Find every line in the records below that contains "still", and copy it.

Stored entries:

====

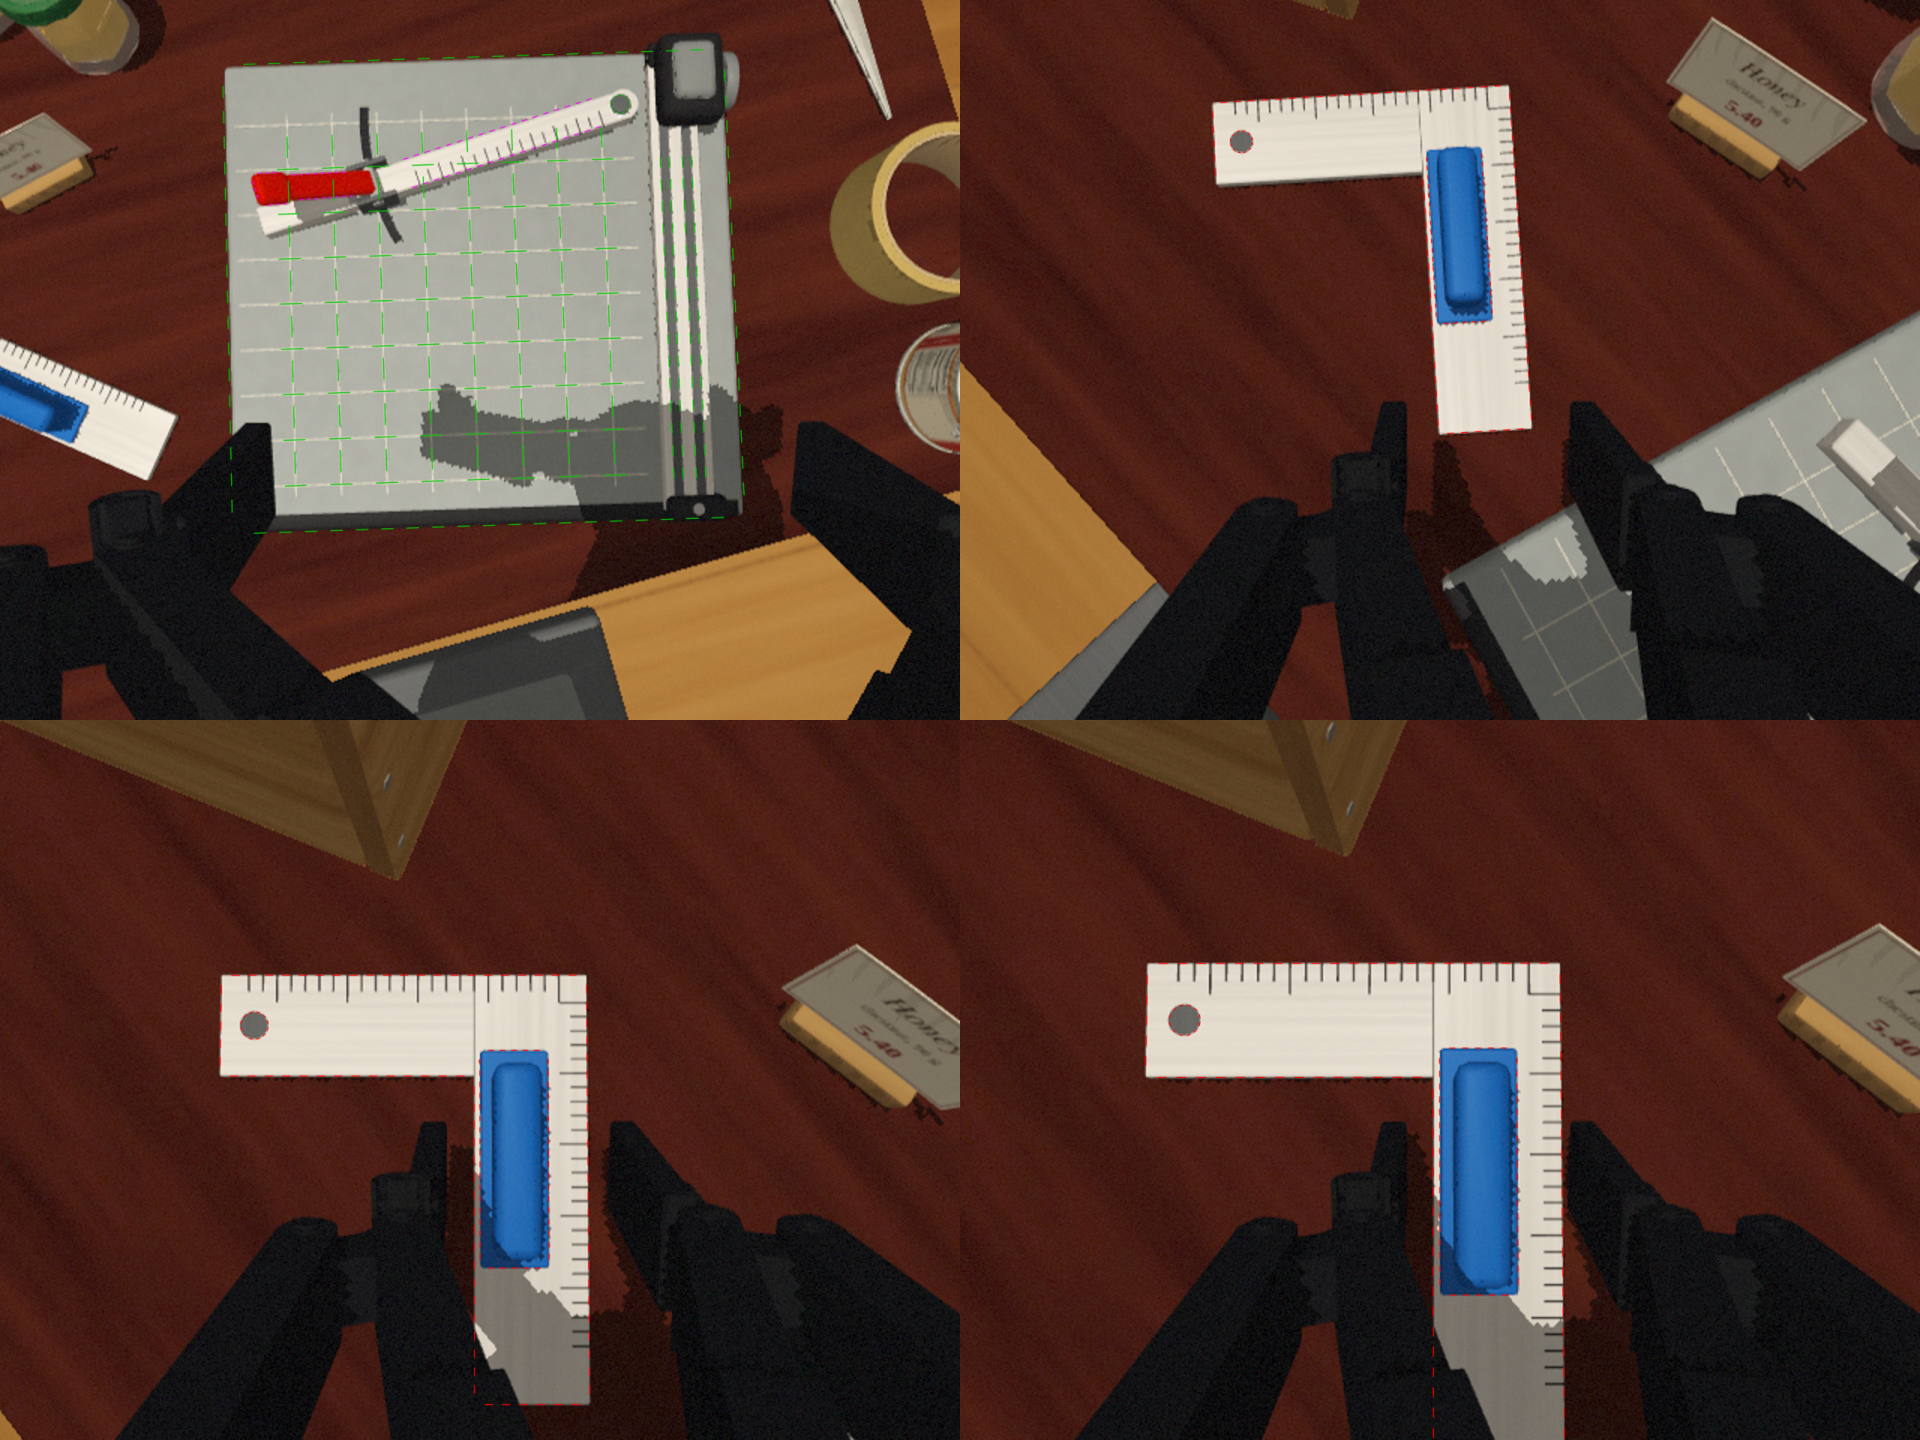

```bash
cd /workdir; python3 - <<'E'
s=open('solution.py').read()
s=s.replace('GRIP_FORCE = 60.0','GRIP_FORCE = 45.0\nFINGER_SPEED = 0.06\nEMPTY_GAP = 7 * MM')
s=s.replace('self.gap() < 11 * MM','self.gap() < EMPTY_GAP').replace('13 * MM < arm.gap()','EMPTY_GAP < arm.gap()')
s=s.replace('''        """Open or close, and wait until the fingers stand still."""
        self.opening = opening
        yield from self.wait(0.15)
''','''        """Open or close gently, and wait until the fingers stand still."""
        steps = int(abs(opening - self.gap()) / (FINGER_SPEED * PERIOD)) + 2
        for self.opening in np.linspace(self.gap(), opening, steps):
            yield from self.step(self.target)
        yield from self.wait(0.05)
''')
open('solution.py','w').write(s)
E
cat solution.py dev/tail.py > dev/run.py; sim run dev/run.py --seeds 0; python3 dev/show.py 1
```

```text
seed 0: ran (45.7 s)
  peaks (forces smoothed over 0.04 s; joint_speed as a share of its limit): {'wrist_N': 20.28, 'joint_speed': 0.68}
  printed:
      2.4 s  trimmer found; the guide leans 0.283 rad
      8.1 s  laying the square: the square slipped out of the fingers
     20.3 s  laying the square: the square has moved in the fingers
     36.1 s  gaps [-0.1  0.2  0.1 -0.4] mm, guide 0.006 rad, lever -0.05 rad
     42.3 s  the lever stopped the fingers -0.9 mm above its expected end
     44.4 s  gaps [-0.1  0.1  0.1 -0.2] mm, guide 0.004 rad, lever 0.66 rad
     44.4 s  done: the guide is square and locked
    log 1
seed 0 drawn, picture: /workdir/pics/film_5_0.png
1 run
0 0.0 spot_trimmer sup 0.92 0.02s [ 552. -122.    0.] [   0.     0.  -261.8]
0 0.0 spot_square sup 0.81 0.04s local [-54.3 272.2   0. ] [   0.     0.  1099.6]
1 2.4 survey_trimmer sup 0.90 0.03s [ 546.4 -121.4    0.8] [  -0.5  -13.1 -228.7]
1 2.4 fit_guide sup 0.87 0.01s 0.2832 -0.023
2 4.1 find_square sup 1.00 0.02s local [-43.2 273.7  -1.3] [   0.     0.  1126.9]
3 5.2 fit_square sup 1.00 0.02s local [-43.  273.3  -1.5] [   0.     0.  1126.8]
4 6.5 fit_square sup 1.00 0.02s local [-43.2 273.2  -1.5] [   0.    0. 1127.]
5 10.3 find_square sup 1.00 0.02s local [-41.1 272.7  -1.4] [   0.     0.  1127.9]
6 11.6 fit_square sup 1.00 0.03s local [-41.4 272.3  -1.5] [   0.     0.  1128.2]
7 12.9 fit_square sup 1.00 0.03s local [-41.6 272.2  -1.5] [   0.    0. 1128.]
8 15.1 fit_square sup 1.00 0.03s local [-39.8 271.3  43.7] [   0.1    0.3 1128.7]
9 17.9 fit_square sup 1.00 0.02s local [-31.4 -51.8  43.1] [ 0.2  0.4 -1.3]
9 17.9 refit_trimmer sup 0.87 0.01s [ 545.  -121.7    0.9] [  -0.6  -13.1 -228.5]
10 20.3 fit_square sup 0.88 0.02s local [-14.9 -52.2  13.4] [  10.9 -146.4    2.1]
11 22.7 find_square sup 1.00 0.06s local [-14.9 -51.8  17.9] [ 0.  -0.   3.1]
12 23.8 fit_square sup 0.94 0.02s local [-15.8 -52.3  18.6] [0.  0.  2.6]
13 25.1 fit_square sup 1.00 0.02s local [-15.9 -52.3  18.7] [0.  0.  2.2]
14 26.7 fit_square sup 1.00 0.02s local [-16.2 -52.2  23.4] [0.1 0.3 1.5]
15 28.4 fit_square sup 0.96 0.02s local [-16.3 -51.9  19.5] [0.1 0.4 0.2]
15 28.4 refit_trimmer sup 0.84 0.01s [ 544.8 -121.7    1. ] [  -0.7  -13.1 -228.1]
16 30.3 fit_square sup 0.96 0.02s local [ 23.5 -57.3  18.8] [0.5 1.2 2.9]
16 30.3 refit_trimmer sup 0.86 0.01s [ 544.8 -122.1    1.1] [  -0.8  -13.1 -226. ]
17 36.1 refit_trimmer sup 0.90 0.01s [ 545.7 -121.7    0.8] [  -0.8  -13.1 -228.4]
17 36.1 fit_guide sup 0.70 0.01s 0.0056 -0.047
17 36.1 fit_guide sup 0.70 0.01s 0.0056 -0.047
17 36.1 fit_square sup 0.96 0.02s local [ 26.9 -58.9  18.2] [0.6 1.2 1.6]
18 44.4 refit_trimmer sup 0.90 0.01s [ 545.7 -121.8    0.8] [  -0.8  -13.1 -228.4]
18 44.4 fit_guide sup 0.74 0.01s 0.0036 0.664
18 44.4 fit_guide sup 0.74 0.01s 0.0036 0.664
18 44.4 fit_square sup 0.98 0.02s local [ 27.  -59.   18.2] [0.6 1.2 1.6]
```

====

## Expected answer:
s=s.replace('''        """Open or close, and wait until the fingers stand still."""
''','''        """Open or close gently, and wait until the fingers stand still."""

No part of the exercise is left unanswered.